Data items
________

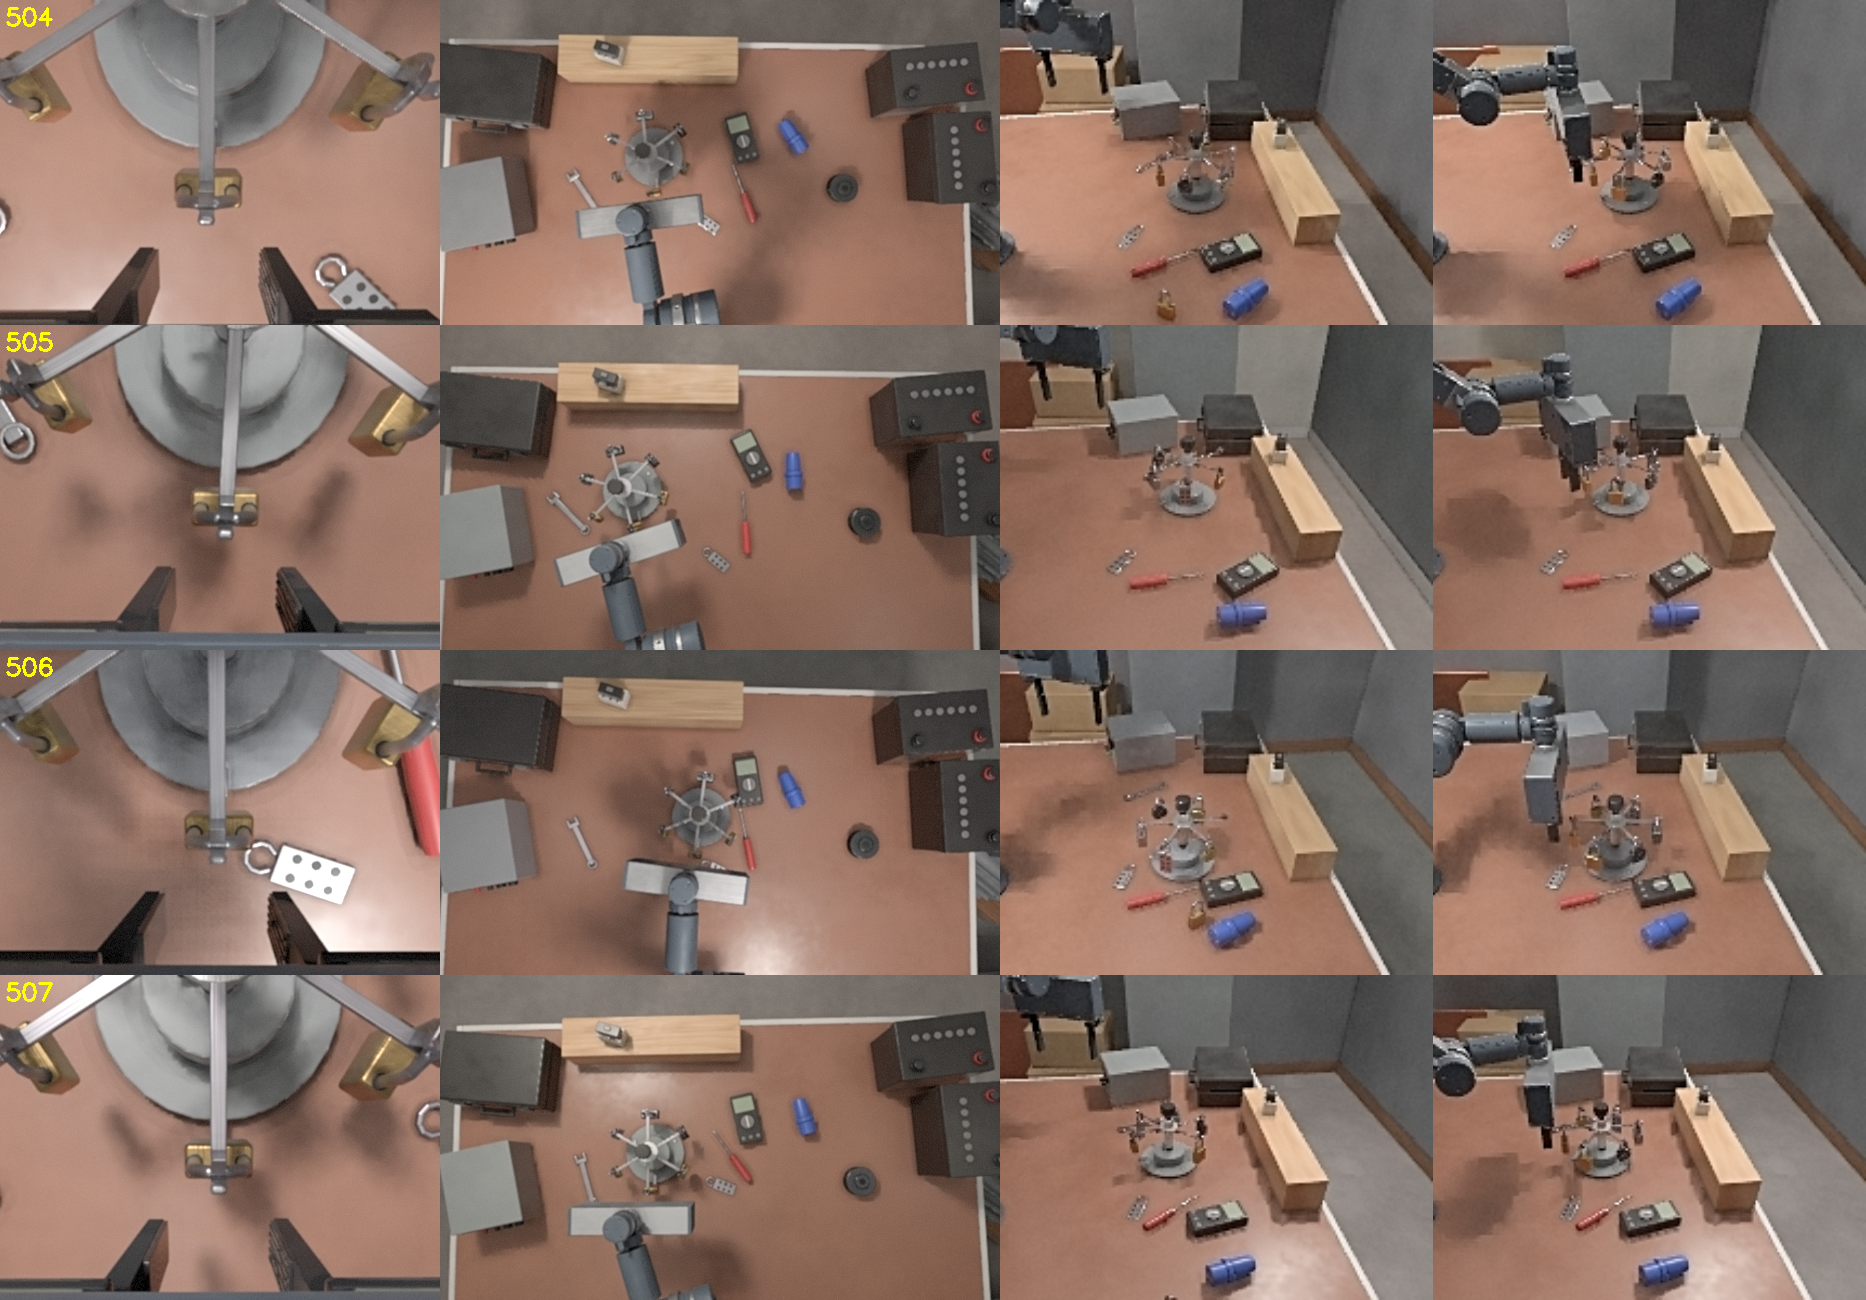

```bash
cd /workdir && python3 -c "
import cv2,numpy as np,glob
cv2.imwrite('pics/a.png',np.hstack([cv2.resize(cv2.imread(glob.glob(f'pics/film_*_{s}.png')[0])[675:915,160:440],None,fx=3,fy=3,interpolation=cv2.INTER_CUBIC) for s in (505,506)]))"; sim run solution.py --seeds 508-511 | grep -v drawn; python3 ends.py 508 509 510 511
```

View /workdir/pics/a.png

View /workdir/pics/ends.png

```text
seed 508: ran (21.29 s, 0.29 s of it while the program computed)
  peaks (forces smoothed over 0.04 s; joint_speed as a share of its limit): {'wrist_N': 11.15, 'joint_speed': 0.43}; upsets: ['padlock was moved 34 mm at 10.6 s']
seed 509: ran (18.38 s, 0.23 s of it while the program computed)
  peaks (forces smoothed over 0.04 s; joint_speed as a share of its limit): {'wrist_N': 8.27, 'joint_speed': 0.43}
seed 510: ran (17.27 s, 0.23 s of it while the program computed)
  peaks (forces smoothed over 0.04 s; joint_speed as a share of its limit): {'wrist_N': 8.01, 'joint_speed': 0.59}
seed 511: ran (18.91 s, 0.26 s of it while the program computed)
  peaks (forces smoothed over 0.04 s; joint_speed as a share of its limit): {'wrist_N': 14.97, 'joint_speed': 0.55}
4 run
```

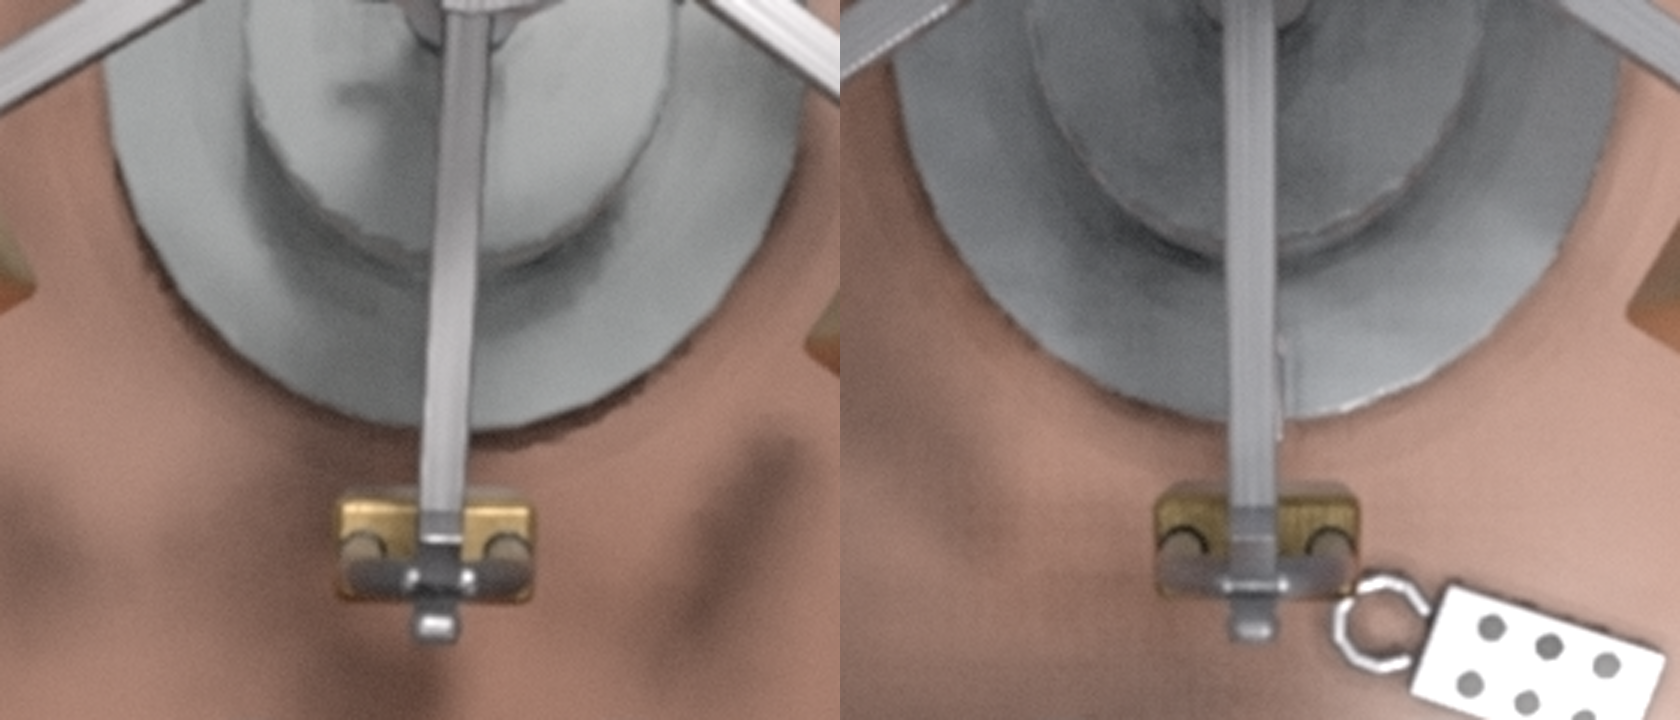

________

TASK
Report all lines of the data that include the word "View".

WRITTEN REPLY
View /workdir/pics/a.png
View /workdir/pics/ends.png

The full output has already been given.